Preparation of RNA, conversion to cDNA and either standard real‐time quantitative PCR (RT‐qPCR) using primers shown in Table S3, Supporting Information or Atherosclerosis RT² Profiler PCR Arrays (Qiagen, Manchester, UK) was performed as previously described.^{[ 10} , ¹² , ^{28 ]} Gene transcript levels were calculated using the comparative Ct method.

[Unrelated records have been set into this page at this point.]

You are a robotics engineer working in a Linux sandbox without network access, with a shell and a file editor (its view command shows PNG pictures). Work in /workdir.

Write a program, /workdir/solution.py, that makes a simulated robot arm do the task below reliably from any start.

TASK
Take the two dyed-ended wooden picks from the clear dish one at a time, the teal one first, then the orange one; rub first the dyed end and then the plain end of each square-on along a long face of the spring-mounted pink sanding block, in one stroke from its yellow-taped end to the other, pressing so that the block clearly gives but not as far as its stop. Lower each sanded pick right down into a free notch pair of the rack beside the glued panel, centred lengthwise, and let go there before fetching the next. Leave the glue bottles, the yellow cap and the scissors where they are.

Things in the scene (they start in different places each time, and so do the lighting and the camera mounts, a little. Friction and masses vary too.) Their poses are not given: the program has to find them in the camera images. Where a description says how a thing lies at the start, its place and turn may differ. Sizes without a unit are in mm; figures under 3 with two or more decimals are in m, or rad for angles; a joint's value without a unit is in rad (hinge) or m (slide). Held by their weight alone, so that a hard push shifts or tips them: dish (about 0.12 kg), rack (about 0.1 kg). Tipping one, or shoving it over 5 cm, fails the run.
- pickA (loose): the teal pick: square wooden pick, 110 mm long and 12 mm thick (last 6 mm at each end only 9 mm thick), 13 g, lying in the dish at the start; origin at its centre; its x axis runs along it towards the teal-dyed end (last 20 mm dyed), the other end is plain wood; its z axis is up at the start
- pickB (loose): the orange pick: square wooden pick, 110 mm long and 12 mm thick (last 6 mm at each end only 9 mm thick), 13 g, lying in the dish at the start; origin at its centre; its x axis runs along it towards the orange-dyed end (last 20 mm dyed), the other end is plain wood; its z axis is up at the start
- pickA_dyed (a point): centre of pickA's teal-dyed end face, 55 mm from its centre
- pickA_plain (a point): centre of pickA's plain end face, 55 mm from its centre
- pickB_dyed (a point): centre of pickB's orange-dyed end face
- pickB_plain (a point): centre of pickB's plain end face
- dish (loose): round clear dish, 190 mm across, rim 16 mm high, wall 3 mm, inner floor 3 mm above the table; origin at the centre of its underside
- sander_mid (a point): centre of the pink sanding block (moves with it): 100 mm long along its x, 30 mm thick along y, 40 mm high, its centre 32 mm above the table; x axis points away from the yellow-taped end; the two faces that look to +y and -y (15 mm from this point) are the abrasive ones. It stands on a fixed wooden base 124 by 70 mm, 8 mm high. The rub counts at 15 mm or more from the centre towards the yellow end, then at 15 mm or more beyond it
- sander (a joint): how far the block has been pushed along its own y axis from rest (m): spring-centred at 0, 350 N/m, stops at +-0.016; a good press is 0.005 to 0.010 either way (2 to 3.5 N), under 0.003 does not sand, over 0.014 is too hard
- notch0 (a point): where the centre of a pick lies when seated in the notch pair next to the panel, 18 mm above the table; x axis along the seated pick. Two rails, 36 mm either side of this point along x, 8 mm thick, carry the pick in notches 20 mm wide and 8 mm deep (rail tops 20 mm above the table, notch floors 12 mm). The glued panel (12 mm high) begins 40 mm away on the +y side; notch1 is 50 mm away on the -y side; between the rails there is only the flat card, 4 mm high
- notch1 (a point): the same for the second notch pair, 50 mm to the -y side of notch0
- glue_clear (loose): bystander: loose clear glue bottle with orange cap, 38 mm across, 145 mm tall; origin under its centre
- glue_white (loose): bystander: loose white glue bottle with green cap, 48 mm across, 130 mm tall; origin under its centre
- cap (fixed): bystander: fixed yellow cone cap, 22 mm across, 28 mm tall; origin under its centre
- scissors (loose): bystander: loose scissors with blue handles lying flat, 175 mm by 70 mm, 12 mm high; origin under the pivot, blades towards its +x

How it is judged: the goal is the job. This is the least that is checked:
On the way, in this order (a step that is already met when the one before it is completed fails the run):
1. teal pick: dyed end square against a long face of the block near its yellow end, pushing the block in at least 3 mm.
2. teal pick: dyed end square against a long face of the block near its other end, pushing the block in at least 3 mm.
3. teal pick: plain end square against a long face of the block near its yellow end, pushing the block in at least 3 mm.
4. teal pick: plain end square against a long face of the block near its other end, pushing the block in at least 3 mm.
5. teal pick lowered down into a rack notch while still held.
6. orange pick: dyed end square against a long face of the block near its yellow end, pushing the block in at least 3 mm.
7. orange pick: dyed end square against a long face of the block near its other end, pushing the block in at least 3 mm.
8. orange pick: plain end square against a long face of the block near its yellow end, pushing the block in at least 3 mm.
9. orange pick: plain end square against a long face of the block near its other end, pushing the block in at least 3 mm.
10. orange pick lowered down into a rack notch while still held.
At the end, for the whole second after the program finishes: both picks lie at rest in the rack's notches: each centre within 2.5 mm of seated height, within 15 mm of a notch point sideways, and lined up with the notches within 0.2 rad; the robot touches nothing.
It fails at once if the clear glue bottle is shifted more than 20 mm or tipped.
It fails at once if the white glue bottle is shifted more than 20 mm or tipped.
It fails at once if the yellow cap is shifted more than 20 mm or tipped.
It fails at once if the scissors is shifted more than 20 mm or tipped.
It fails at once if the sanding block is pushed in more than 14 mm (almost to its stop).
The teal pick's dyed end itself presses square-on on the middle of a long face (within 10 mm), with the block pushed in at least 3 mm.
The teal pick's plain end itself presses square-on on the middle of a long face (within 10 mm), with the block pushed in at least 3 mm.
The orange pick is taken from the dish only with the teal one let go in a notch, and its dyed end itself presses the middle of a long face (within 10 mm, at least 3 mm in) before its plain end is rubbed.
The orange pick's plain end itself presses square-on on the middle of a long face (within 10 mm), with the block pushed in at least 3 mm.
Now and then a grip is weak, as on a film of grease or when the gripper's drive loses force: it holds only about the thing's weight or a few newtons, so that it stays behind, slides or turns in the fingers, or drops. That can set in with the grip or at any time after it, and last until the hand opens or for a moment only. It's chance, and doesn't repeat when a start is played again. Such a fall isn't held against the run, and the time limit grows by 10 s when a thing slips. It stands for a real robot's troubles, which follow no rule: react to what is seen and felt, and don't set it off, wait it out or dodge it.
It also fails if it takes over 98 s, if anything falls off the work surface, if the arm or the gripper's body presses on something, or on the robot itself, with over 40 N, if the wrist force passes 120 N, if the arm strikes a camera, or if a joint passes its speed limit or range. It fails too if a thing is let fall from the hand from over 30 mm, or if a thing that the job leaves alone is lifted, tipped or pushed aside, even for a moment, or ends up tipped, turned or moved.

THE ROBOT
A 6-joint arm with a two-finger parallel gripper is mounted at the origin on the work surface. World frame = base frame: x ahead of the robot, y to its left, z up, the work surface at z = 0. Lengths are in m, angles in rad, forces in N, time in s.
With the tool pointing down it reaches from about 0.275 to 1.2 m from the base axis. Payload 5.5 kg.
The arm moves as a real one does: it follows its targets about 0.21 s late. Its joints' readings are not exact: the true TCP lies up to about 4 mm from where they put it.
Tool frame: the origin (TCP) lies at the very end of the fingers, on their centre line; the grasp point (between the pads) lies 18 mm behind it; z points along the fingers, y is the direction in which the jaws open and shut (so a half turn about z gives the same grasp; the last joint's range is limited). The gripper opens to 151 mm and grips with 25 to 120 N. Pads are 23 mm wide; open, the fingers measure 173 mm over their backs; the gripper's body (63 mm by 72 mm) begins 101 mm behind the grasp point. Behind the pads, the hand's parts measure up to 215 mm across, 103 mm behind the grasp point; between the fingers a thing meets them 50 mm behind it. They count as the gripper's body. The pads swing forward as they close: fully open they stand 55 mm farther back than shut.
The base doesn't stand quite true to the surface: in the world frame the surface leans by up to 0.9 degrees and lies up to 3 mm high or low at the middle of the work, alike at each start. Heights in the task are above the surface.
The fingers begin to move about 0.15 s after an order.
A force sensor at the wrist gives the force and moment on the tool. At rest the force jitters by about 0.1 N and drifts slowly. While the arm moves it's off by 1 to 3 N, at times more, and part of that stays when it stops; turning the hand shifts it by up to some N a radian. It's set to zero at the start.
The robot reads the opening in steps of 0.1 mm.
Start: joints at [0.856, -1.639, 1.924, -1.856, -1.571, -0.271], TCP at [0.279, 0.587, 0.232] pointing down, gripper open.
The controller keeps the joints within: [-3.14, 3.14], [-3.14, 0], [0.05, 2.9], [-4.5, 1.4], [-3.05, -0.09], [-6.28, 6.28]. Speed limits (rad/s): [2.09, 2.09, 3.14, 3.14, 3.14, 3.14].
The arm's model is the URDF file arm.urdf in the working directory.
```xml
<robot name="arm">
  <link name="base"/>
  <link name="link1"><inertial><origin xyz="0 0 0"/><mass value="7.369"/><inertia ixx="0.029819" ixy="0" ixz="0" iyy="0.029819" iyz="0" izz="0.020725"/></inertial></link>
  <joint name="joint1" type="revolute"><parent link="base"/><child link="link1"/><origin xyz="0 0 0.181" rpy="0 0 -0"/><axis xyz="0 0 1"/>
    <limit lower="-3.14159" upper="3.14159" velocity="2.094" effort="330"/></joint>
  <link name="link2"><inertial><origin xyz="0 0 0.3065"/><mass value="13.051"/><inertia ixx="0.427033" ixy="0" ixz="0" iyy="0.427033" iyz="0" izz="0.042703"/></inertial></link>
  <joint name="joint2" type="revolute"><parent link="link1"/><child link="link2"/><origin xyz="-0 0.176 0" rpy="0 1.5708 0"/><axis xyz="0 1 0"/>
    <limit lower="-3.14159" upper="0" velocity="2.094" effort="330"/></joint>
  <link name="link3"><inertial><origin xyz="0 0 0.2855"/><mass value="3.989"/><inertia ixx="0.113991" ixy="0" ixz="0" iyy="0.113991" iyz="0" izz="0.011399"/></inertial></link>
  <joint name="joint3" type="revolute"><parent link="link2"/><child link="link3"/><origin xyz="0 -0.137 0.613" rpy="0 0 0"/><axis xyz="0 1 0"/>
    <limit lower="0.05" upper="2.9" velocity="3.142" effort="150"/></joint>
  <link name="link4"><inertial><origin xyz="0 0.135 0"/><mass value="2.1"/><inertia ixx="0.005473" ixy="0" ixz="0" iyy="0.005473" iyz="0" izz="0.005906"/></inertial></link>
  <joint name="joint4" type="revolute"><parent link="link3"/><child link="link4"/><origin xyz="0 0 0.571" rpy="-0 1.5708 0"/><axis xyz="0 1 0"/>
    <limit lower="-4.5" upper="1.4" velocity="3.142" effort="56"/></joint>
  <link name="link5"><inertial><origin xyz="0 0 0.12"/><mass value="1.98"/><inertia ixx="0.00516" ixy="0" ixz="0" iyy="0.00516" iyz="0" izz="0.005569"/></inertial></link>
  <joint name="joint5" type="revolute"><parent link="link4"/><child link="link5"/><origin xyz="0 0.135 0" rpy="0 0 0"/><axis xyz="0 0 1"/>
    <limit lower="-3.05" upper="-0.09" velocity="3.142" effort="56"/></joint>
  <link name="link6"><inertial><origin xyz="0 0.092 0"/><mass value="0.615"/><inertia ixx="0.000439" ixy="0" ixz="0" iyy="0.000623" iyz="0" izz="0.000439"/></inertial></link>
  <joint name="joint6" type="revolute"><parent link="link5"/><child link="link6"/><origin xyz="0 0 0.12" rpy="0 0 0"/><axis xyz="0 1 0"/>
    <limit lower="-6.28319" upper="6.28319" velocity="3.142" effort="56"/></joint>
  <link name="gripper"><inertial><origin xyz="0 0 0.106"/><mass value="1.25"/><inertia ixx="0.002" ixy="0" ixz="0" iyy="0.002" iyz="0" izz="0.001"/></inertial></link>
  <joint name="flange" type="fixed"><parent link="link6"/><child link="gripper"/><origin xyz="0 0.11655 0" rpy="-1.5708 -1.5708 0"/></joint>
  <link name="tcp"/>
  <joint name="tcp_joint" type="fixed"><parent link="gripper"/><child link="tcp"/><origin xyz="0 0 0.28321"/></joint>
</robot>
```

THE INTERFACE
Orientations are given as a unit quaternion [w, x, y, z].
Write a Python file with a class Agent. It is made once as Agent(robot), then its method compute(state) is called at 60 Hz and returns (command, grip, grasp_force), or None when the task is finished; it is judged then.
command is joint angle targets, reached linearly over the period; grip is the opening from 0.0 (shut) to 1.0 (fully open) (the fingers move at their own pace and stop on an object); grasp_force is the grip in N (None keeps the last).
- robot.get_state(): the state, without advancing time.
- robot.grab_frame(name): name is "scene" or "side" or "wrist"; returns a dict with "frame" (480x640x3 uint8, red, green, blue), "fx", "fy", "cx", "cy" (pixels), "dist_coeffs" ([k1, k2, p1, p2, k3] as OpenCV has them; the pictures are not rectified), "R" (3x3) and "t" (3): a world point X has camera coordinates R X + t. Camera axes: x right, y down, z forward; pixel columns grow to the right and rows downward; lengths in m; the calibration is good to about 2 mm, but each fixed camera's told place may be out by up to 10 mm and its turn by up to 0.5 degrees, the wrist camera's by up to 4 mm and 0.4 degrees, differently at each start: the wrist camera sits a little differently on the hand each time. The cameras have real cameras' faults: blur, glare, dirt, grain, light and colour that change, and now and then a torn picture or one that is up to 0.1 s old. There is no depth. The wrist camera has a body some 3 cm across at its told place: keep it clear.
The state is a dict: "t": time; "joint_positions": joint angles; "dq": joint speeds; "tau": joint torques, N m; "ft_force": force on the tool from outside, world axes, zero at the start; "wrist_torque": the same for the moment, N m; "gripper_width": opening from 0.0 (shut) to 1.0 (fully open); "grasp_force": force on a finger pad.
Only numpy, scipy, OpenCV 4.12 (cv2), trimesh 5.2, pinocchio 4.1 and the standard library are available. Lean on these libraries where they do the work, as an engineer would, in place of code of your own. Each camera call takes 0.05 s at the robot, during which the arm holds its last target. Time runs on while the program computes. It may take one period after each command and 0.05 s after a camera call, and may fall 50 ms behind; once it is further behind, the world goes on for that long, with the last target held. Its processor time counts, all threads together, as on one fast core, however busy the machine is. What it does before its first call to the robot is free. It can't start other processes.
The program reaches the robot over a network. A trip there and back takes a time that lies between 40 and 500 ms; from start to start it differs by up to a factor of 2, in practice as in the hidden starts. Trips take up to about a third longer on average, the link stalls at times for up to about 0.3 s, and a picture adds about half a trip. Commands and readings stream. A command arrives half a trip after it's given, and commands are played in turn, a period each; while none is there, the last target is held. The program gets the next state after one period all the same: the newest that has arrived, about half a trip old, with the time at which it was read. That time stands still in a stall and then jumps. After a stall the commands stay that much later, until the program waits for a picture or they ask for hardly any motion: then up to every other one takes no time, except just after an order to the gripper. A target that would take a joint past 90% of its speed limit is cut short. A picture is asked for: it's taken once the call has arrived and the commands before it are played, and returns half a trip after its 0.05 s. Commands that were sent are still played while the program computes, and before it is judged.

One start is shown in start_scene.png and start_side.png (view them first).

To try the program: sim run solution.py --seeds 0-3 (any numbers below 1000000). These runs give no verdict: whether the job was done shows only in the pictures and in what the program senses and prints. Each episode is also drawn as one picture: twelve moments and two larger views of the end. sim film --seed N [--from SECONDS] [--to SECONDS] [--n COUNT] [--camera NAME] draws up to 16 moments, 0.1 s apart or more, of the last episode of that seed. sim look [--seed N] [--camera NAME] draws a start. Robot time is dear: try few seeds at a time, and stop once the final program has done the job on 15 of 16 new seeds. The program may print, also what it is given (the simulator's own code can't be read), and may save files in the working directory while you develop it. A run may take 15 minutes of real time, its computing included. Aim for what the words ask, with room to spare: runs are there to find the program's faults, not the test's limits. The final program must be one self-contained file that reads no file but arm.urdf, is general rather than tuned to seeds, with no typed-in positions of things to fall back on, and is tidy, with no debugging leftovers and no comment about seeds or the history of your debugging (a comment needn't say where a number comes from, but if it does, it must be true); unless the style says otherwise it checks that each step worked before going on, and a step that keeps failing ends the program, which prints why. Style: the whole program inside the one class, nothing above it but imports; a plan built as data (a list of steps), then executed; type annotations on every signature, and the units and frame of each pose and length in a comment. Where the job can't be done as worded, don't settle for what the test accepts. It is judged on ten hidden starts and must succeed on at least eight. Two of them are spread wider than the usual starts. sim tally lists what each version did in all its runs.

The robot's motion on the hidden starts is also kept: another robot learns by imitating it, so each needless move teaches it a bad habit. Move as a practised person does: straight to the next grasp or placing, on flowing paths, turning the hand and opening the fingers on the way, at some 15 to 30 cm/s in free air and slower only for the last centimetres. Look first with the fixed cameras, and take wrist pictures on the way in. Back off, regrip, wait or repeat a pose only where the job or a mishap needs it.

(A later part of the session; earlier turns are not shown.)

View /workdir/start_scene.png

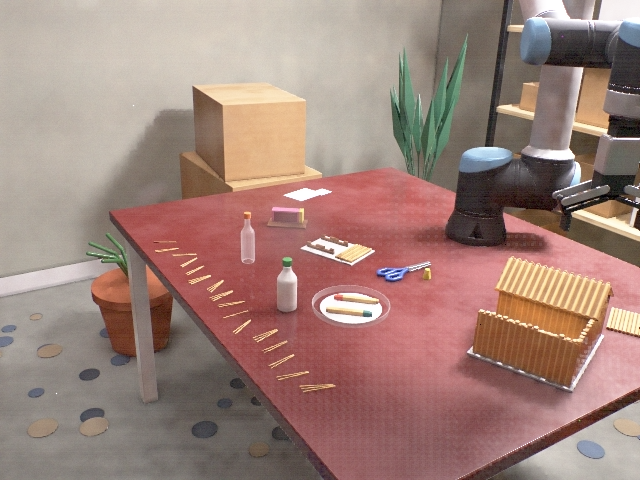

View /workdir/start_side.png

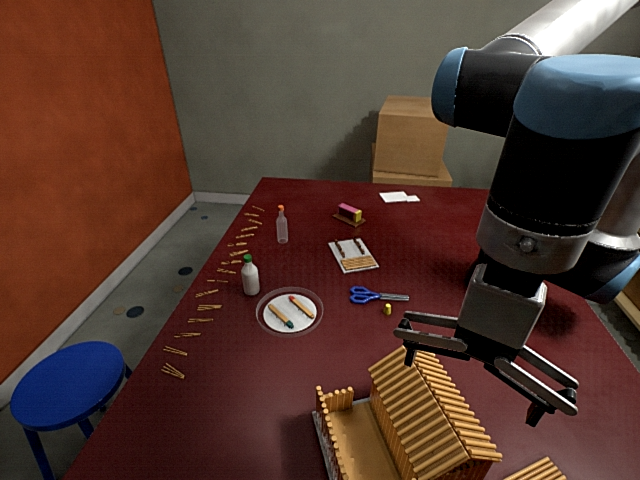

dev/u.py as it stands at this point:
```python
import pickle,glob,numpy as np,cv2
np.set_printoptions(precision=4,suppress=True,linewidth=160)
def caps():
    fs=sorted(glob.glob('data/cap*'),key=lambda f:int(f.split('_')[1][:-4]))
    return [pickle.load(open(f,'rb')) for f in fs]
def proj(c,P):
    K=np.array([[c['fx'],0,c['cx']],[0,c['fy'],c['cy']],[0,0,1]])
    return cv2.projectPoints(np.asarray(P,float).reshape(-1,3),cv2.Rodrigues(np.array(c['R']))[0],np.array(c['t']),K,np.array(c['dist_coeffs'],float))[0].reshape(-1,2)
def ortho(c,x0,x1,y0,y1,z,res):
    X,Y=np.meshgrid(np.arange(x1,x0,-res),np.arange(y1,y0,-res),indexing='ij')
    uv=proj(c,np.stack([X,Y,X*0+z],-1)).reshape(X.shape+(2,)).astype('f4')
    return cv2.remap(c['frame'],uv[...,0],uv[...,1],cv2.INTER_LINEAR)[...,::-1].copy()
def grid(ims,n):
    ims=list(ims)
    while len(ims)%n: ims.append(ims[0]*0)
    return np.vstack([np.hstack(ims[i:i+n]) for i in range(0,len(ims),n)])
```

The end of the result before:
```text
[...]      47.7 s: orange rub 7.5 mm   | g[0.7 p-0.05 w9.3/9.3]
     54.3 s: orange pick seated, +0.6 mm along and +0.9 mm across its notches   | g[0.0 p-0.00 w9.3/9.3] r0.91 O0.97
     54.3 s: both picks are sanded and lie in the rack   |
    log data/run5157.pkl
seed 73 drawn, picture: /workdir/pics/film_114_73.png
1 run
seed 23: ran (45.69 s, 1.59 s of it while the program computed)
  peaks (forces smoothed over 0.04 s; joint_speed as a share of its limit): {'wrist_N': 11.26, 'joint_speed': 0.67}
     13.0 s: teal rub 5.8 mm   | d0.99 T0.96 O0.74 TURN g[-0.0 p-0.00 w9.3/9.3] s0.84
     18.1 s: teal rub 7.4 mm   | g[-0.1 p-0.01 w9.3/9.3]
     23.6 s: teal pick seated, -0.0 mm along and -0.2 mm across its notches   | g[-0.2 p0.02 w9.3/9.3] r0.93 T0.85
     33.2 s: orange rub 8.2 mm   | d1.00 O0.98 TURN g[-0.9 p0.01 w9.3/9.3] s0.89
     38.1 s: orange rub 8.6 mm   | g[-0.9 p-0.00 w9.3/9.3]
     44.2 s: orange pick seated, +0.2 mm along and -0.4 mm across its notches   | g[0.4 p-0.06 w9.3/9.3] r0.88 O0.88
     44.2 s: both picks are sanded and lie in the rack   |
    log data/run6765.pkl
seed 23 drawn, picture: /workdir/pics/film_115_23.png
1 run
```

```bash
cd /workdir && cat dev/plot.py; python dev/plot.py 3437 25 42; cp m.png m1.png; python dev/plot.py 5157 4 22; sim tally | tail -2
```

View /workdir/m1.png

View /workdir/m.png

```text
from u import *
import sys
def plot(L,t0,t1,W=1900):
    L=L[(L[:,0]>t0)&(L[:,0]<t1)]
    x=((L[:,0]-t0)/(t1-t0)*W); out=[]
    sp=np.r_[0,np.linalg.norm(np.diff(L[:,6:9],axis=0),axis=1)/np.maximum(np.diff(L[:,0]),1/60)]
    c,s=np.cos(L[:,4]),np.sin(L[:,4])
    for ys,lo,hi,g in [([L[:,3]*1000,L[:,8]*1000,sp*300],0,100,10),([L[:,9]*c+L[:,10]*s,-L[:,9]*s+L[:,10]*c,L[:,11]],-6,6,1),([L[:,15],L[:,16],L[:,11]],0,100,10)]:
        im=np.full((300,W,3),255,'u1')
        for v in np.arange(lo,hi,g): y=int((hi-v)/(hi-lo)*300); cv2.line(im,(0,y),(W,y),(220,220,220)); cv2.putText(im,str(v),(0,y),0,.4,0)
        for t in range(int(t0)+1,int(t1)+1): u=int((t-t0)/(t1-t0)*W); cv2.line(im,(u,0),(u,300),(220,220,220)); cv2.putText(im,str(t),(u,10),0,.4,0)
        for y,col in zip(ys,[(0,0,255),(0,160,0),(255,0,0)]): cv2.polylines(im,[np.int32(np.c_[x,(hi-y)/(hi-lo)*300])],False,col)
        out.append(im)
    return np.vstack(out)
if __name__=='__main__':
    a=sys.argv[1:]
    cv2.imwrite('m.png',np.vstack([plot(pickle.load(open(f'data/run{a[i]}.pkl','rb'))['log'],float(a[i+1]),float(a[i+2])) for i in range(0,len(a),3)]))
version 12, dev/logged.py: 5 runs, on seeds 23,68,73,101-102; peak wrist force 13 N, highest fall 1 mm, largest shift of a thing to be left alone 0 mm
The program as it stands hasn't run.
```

Statistical Analysis of the Data

Q‐Q plots, Shapiro‐Wilk test and histograms were used to assess normality of data (values outside of 2 standard deviations of the mean were removed as outliers prior to statistical analysis). For two groups, either a Student's t‐test or Mann‐Whitney U test was performed. For more than two groups, a one‐way analysis of variance (ANOVA) was performed with homogeneity of variance analyzed using Levene's statistical test and post‐hoc tests selected with the Dunnett 2‐sided post‐hoc test performed where equal variances were present or Dunnett T3 in the case of unequal variances. Analysis was performed using IBM SPSS Statistics 23 software unless otherwise stated (significance defined as p ≤ 0.05).

Conflict of Interest

This study was supported in part by Cultech Ltd, Port Talbot, UK. D.R.M. and S.F.P. are employees of Cultech Ltd. V.L.M. Ph.D. was funded by a Knowledge Economy Skills Scholarship with Cultech Ltd.

Author Contributions

V.L.M., Y.H.C., J.O.W., N.P.R., S.F.P., T.R.H., D.R.M., and D.P.R. were responsible for the design of the experiments. Experiments were performed by V.L.M., R.A., and A.A., and data analysis was carried out by V.L.M., Y.H.C., R.A., and A.A. V.L.M., Y.H.C., R.A., and A.A. prepared the figures and V.L.M. and D.P.R. wrote the manuscript. All the authors contributed to the review of the manuscript.

Supporting information

Supporting Information

O'Morain V. L., Chan Y.‐H., Williams J. O., Alotibi R., Alahmadi A., Rodrigues N. P., Plummer S. F., Hughes T. R., Michael D. R., Ramji D. P., The Lab4P Consortium of Probiotics Attenuates Atherosclerosis in LDL Receptor Deficient Mice Fed a High Fat Diet and Causes Plaque Stabilization by Inhibiting Inflammation and Several Pro‐Atherogenic Processes. Mol. Nutr. Food Res. 2021, 65, 2100214. 10.1002/mnfr.202100214

Data Availability Statement

The data that support the findings of this study are available from the corresponding author upon reasonable request.